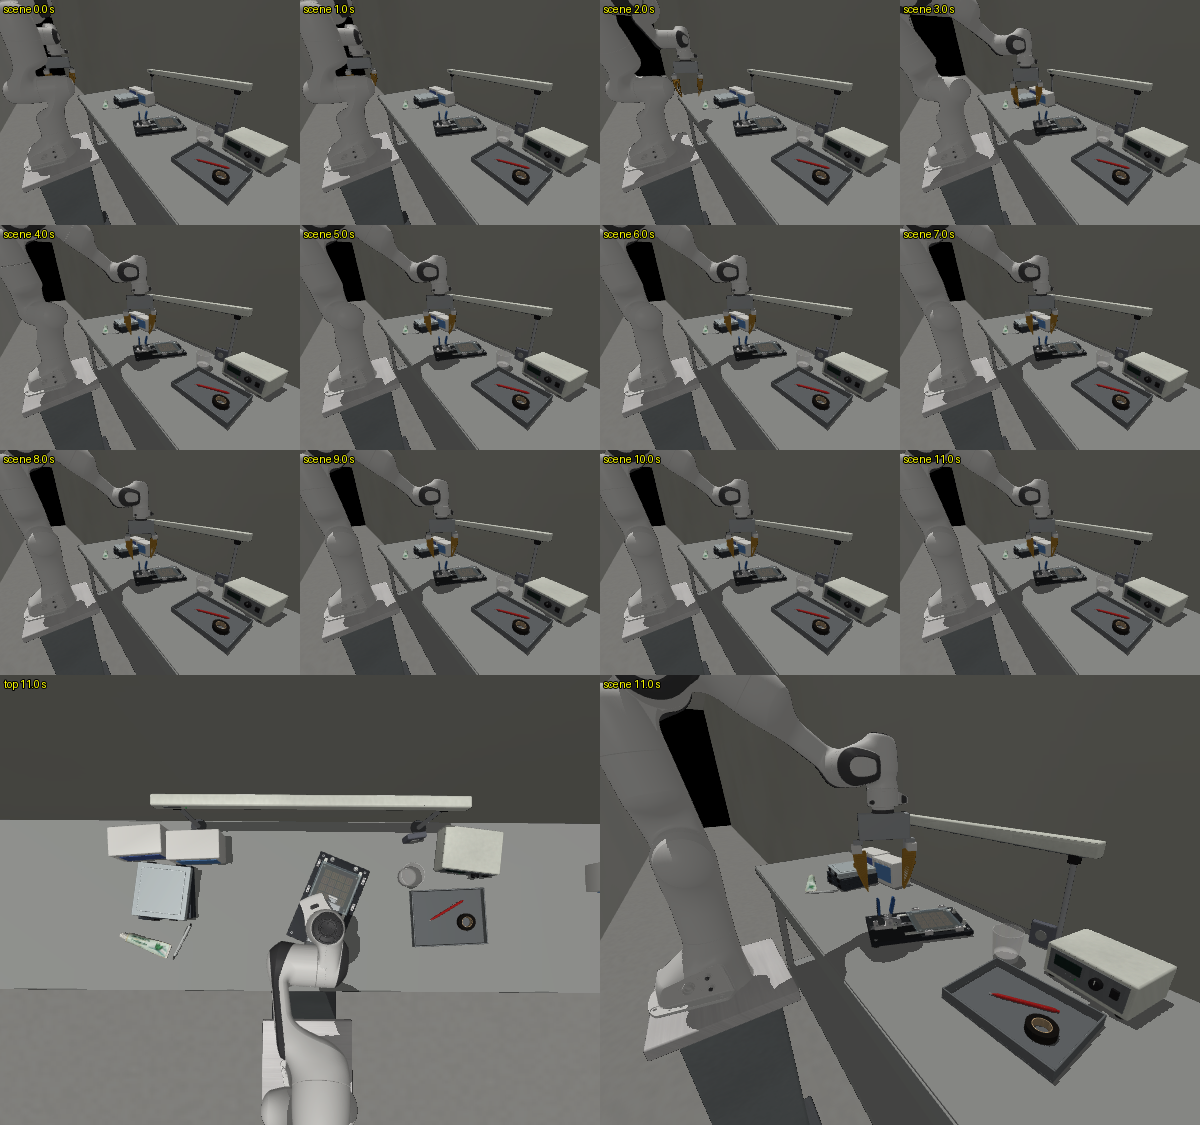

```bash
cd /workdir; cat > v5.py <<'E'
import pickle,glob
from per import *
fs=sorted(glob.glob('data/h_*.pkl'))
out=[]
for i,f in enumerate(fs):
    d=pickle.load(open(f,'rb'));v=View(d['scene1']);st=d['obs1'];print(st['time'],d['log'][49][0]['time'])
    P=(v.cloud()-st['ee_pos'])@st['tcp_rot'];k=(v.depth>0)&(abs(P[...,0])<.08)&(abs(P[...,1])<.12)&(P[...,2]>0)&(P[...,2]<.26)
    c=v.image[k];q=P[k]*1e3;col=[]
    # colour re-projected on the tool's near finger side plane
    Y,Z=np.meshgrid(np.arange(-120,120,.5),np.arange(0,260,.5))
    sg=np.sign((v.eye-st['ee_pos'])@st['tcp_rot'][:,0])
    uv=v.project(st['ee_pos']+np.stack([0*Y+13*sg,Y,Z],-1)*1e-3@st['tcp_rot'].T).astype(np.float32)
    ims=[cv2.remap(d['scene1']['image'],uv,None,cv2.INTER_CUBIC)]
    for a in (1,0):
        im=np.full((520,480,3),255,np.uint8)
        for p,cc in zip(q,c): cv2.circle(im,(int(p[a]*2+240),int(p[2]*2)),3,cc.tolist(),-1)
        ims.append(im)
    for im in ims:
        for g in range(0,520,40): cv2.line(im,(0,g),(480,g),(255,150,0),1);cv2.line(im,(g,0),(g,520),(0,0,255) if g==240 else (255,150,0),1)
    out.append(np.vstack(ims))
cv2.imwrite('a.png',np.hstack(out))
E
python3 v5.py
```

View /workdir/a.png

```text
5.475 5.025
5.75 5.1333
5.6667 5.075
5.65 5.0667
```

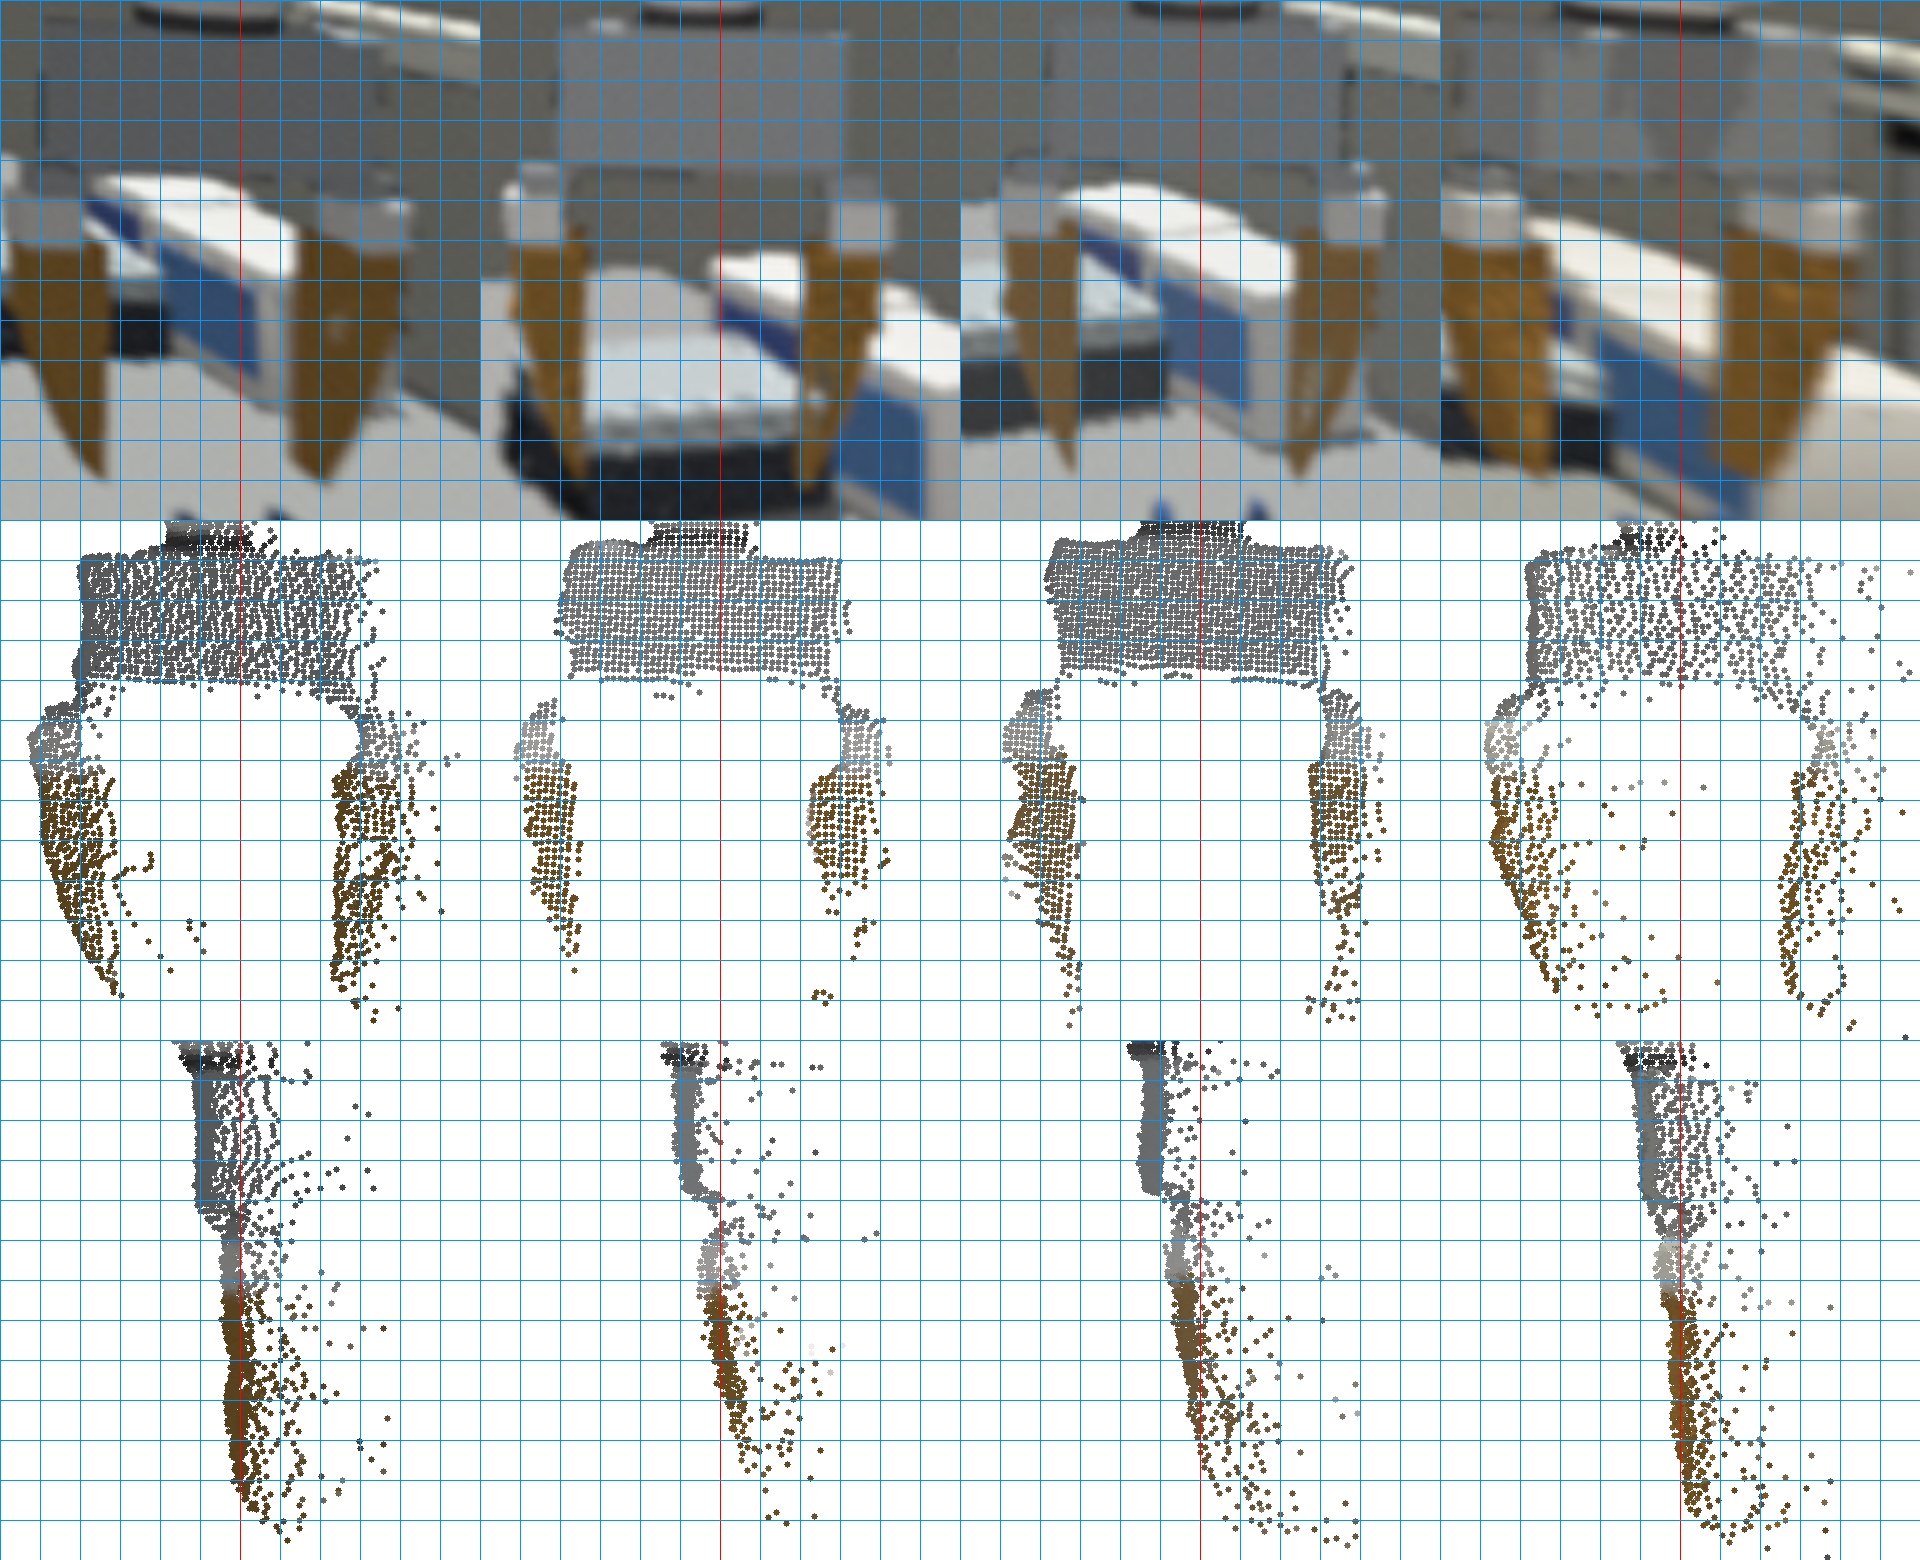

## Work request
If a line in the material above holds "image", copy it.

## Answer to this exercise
    c=v.image[k];q=P[k]*1e3;col=[]
    ims=[cv2.remap(d['scene1']['image'],uv,None,cv2.INTER_CUBIC)]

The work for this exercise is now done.